Erotic Review Magazine

Fat and Skinny

by Tati Kalveks / 11th September 2013

Skinnier is always healthier, say none of the doctors

Emma Woolf recently caused a bit of an internet palaver, comparing fat-shaming (society’s blatant hatred of fat people) with skinny-shaming (snide comments made by rude people). I understand her point – criticising a thin person for their weight, whether jokingly or not (“skinny bitch”, “you barely eat ANYTHING!!! God I eat SOOO much”), is an unpleasant way to behave. It’s similarly vile to criticise a fat person for existing in their body. Ms Woolf only seems to have overlooked the whole societally-endorsed-vilification-of-fat-people thing. It’s probably more frustrating to live in a world that presents your body as a w onder worthy of Channel 4’s 9pm freak show slot.
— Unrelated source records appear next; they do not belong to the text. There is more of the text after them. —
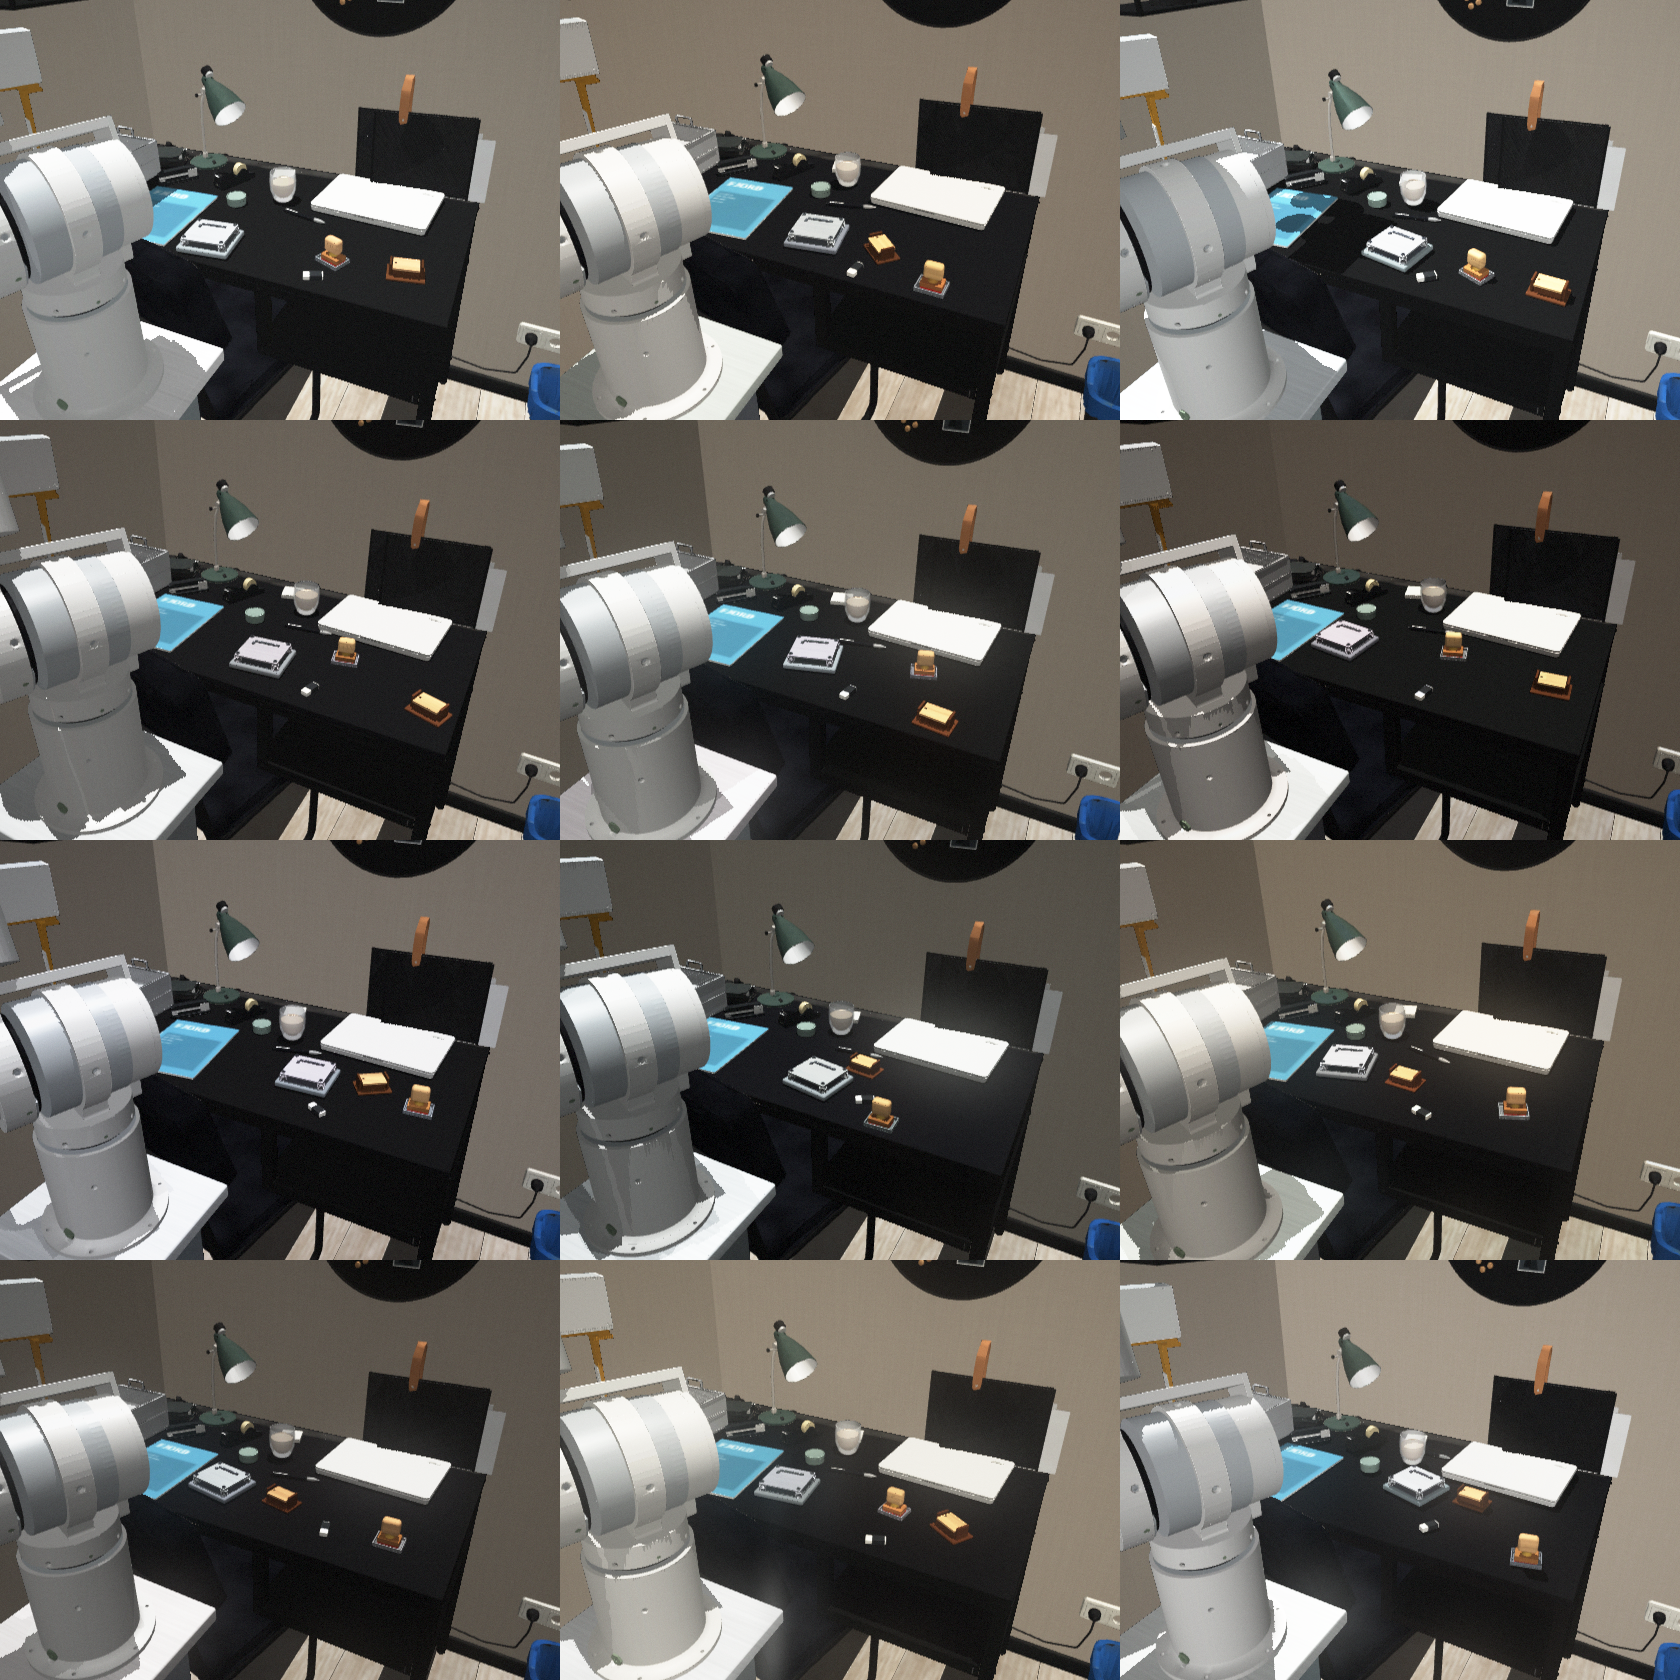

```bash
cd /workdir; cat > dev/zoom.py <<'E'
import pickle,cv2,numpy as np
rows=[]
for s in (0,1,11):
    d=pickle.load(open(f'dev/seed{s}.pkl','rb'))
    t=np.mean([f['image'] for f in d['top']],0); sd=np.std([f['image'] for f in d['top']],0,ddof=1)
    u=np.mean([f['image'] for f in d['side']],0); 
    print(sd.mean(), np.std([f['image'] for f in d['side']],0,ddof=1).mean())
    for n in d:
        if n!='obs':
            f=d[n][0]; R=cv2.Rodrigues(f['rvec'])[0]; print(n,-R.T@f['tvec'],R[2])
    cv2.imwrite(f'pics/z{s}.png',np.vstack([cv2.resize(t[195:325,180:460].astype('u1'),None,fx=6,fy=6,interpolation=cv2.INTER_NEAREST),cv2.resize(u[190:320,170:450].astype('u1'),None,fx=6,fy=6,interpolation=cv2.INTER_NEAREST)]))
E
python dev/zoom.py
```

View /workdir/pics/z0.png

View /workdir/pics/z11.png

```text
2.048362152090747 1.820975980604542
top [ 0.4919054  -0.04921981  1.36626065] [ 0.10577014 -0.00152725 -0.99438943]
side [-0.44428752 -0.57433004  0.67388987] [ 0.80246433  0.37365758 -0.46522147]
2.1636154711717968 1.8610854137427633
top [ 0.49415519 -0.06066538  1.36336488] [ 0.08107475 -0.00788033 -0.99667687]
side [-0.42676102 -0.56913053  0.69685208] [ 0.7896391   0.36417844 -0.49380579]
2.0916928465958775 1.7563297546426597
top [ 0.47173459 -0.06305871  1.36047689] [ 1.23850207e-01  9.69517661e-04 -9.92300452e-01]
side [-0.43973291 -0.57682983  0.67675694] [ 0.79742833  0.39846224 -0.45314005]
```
In Western society, thinness is valued, and fatness is not. The skinny-police wring their hands and wail that they’re only worried about peoples’ health. Ah, but they don’t care a bit about the skinny folks who don’t eat their greens (vitamins and minerals are not a ‘sometimes-food’). Nor do they give a hoot about all those borderline alcoholics slowly pickling themselves from the inside out because they like to unwind with a drink at 6pm. The concern-mongering is a sham.

Skinnier is just fundamentally healthier, say none of the doctors. Sure, there’s a general bracket of Good Sizes for Humans, and obesity isn’t great, but underweight isn’t the place to be, either. If you ever get into the skinny club (a club some bodies just aren’t built for and that’s fine), they tell you that ‘real’ women have curves, and wear wrap dresses like the Special K lady. Euphemistic terms like ‘voluptuous’ and ‘curvaceous’ are thrown around. Real women are delicious folds of full fat cream, poured into chocolate pots. Skinny women are puddles of skimmed milk, with cheerios for breasts. It’s like they’re breaking you down to build you up again, except they don’t build you up again.

So, I think ‘they’ want you to be very thin, with large boobs (not too large, slut!) and a nice, pert bum. Slim, but curvaceous, and then you’ll have it made. Who does that bring to mind? Barbie. A small, famous plastic doll who grown women spend an inordinate amount of time writing damning essays about, even though she’s an astronaut with a doctorate and some serious horsey talent. Barbie was made with the It Body, and we slam all her achievements because her body is too stereotypically hot. You see what happens if you live the dream? We can’t win, ladies, and I’m pretty sure weight-preoccupation is a nasty conspiracy to distract us from getting on with things.

Weight is, inexplicably, a standard thing for us to ‘compliment’ one another. Not health. If I compliment someone for looking healthy and strong, I sound like a creep, but if someone calls me a stick insect, god it’s so unfair, I’m expected to play along and laugh and offer some kind of compliment. Internally, I just feel uncomfortable and want to explain that actually I’m really prone to surprise-vomit and fainting, so, yeah, skinny is obviously my main priority.

I love my body. It respires and moves around, and it has got rid of every bout of flu I’ve ever had. But it has its everyday rebellions, and comments about my weight just make me think of which health issues I would trade out in return for a few extra stone.

Even weirder than standard weight comments is the grim consolation prize ‘at least you look good’, offered to people who publicly discuss their ill health (side effect: losing weight). Is looking good really consolation for someone who feels like shit? If you know for certain that it is, comment away! Otherwise… ‘compliments’ aren’t always welcome. I’m pretty sure it feels worse to have strangers/your mum telling you you’re going to die in a puddle of butter, though. Not that, if we were all courteous, decent people, I would even need to speculate about what would make myself or others feel more like crap.

So how do we fix this insane preoccupation with weight? It’s easy to suggest that we ladies just stop comparing ourselves to each other. Silly women, with our woman-jealousy! Only the problem doesn’t start with us. When we have billboards and TV shows and adverts and magazine covers coming at us from absolutely every angle, it’s impossible not to internalise a beauty ideal that simply doesn’t work for most bodies. Hairless. Limber. Neck photoshopped to point in a different direction from the head. Skinny.

There’s not much we can do. My apologies, dear readers, I have mentally taken on the marketing money-spinners and lost. I would wager that one passes judgement on other people’s bodies internally about ten times as often as one does externally. We can only (vaguely) free ourselves from the whole, suffocating standard if we stop outwardly indulging in this crap, because when we say it out loud, we bring everyone in earshot down. Let’s do the very radical thing of not telling people what to do with their bodies anymore.